本来、プロクラブであれば、監督を「解任」するのは、強化部の助言の元で、社長が最終決断を下さないとならないはずであり、当然のリスク管理として次の監督も候補として控えがある。だが、そのようなプロサッカークラブに大切な1丁目1番地のクラブマネージメントの監督人事すらまったく機能しておらず、スピード感が他のクラブとまったく異なるのである。そんなクラブもはやJクラブとは〇い〇い。


カマタマーレ讃岐の元凶は、長年のお役所経営者の慣例だった、共に戦わない責任者に、責任逃れ体質、丸投げ体質、全面委託体質があるからなのである。












2021年の上野山監督は、“辞任”というカマタマーレ讃岐の前例のない偉業を成し遂げた。


つまりカマタマーレがクラブとして“解任”できないなら、GMの立場として、自ら監督を“解任”した。


GMと監督が兼任しているからややこしいが、つまり“辞任”である。
上野山監督は、選手を見極める力はケタ違いである。
試合を開始する前から、結果はわかっていたと思う。
ワクワクするサッカーを見せる、攻撃的なサッカーを目指すとの約束をひとり背負い、実際に指揮すると、まったくお手上げな結果しか出なかった。
(松本山我も、攻撃的なサッカーを目指し、まさかのJ1⇒J2⇒J3と大失速。
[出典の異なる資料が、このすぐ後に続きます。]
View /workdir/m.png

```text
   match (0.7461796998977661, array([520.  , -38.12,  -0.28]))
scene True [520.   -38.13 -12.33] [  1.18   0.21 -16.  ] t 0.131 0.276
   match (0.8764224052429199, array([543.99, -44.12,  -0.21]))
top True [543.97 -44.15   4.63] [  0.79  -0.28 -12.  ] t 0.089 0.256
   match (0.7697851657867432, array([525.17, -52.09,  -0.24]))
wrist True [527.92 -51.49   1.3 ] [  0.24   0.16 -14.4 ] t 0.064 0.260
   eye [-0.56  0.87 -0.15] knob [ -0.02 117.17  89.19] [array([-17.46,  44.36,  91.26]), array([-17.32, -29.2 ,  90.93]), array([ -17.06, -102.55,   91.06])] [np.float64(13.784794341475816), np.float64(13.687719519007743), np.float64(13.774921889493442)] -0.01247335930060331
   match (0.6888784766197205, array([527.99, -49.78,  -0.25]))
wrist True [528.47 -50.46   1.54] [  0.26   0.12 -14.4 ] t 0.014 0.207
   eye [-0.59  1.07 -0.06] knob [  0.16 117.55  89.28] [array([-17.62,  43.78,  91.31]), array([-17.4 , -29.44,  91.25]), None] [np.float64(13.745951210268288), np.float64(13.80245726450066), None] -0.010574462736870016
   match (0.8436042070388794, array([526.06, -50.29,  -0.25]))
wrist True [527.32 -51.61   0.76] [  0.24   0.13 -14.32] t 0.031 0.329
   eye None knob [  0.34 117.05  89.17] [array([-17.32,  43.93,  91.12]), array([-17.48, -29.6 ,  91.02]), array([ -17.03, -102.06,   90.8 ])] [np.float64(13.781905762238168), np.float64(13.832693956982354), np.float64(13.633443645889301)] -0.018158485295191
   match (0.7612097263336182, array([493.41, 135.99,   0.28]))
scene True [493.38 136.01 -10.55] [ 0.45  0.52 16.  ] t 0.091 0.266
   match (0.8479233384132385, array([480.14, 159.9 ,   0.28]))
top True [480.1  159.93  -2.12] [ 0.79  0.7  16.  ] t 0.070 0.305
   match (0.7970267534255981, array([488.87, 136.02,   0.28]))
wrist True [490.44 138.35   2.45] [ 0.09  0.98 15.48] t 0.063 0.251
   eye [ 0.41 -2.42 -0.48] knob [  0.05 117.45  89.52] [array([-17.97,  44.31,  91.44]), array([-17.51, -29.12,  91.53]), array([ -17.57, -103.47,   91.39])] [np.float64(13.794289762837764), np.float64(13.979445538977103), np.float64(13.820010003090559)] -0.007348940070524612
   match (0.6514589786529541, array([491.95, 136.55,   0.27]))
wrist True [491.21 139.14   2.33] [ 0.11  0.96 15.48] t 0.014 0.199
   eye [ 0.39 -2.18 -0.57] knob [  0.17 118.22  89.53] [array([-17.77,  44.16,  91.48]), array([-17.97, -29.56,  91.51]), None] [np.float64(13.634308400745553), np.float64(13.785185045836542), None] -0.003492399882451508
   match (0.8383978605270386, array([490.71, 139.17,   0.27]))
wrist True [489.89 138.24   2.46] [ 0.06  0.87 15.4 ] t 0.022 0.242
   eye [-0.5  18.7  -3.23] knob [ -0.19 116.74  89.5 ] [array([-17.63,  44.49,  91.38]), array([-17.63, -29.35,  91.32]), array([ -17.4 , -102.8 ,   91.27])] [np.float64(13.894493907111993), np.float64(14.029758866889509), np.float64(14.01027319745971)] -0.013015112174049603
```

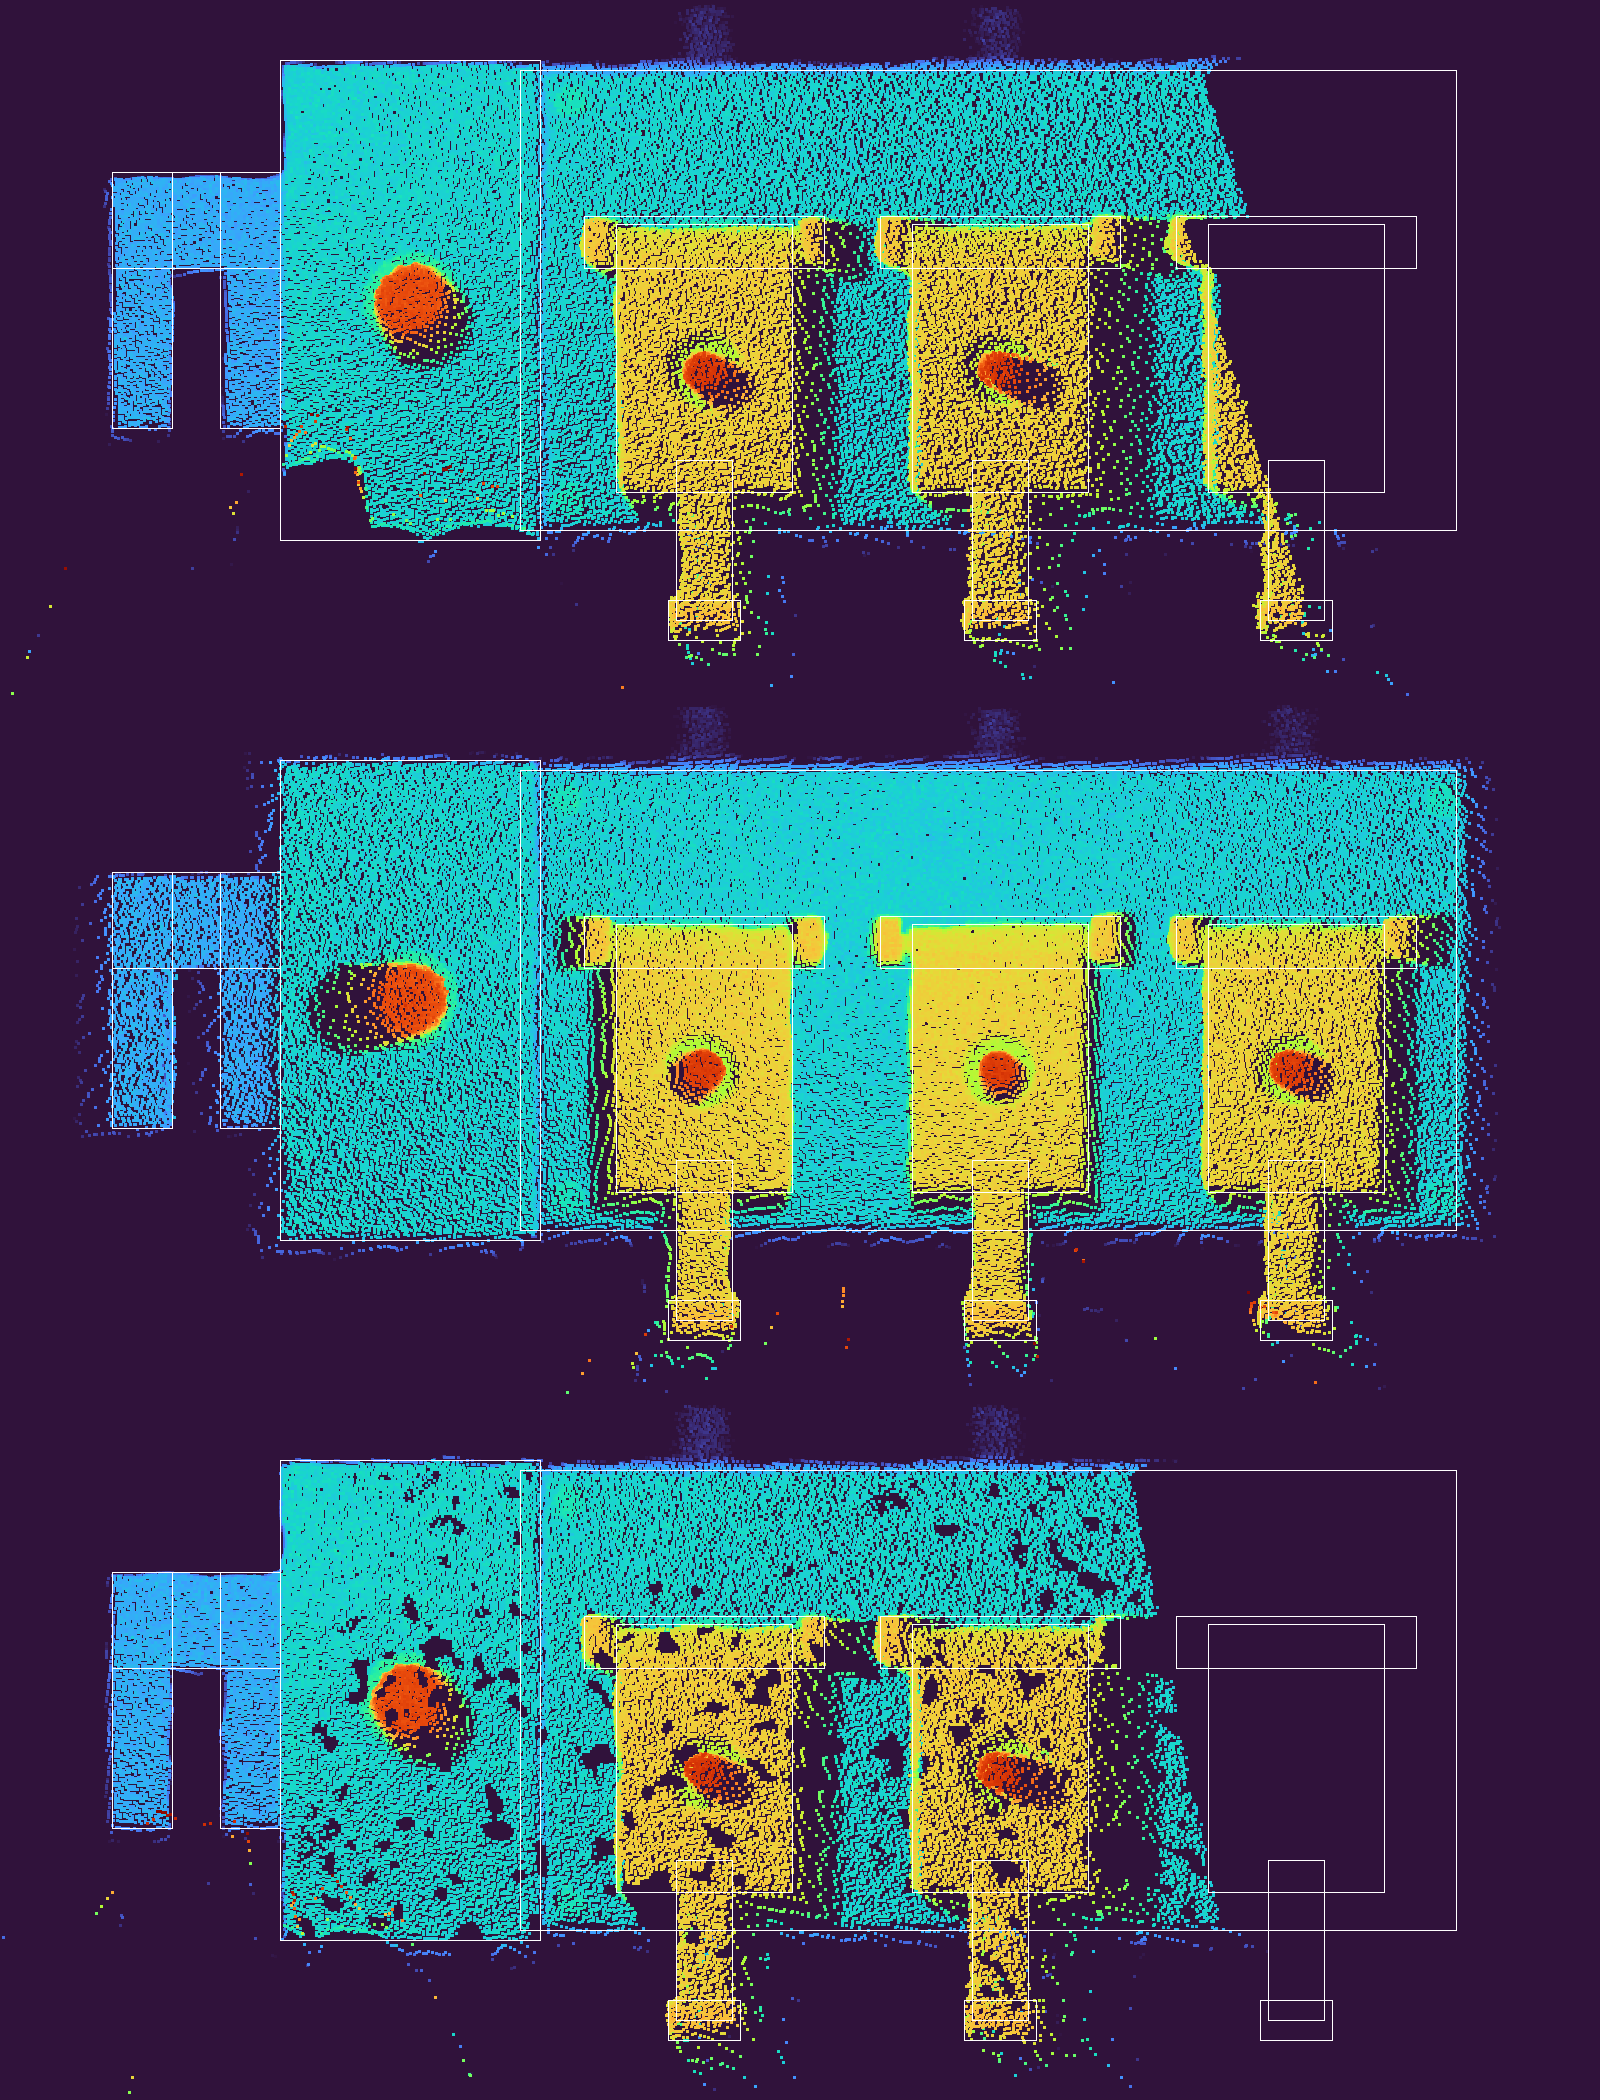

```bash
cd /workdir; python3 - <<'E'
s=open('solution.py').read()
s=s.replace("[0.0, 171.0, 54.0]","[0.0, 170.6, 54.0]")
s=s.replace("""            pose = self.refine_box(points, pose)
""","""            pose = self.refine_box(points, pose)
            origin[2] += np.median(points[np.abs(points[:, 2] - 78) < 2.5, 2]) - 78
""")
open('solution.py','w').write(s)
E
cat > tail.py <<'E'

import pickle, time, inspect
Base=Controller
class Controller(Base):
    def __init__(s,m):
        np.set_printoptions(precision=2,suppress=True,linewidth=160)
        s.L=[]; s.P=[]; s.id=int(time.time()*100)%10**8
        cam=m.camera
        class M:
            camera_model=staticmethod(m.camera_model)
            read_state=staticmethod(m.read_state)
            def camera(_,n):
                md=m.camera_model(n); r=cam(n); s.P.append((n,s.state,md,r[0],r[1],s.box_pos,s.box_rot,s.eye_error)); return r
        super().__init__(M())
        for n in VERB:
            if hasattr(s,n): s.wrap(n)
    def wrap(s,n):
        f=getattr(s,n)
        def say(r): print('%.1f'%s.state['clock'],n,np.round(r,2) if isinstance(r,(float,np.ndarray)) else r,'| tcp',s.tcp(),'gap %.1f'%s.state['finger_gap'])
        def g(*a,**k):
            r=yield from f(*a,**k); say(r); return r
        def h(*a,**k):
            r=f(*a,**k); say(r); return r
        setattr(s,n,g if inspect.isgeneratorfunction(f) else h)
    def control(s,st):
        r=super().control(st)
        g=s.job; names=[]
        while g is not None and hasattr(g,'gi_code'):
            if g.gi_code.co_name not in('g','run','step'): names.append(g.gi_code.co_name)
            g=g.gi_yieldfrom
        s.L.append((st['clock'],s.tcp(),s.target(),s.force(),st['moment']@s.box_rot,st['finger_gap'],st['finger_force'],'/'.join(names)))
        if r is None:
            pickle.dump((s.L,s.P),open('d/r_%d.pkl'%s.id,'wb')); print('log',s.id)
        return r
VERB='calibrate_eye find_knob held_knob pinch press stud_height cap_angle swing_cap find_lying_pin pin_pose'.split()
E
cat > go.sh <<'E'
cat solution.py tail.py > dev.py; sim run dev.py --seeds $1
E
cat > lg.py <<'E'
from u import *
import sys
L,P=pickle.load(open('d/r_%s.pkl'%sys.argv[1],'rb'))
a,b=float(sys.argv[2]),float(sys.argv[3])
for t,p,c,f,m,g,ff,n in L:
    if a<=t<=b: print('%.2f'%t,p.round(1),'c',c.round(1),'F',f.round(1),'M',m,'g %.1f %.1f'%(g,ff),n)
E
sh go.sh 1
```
クラブの構築は長き道のりで難しいが、クラブの崩壊は一瞬であった事例は他にも多々ある)


上野山GMは選手を見極める力があるからこそ、この惨状から挽回することはとても難しいこともたちまち分かっただろう。


Jの監督、社長、強化部、選手、プロの世界で成績が伴わないならクビになる。
プロの世界の厳しさを自ら模範として示してくれたのである。



上野山GMを失ってしまったが、残してくれたものは、キッチリ受け継いで欲しいと願う。
北野監督が求めていたクラブの成長って、フロントの成長による、地域活動とプロ組織の形成だったはず。



さて、ことし新監督は、「チームがひとつになって」と繰り返しているが、
そのチームの中に、現在のクラブ幹部や取締役会メンバーも、はたして含まれているだろうか?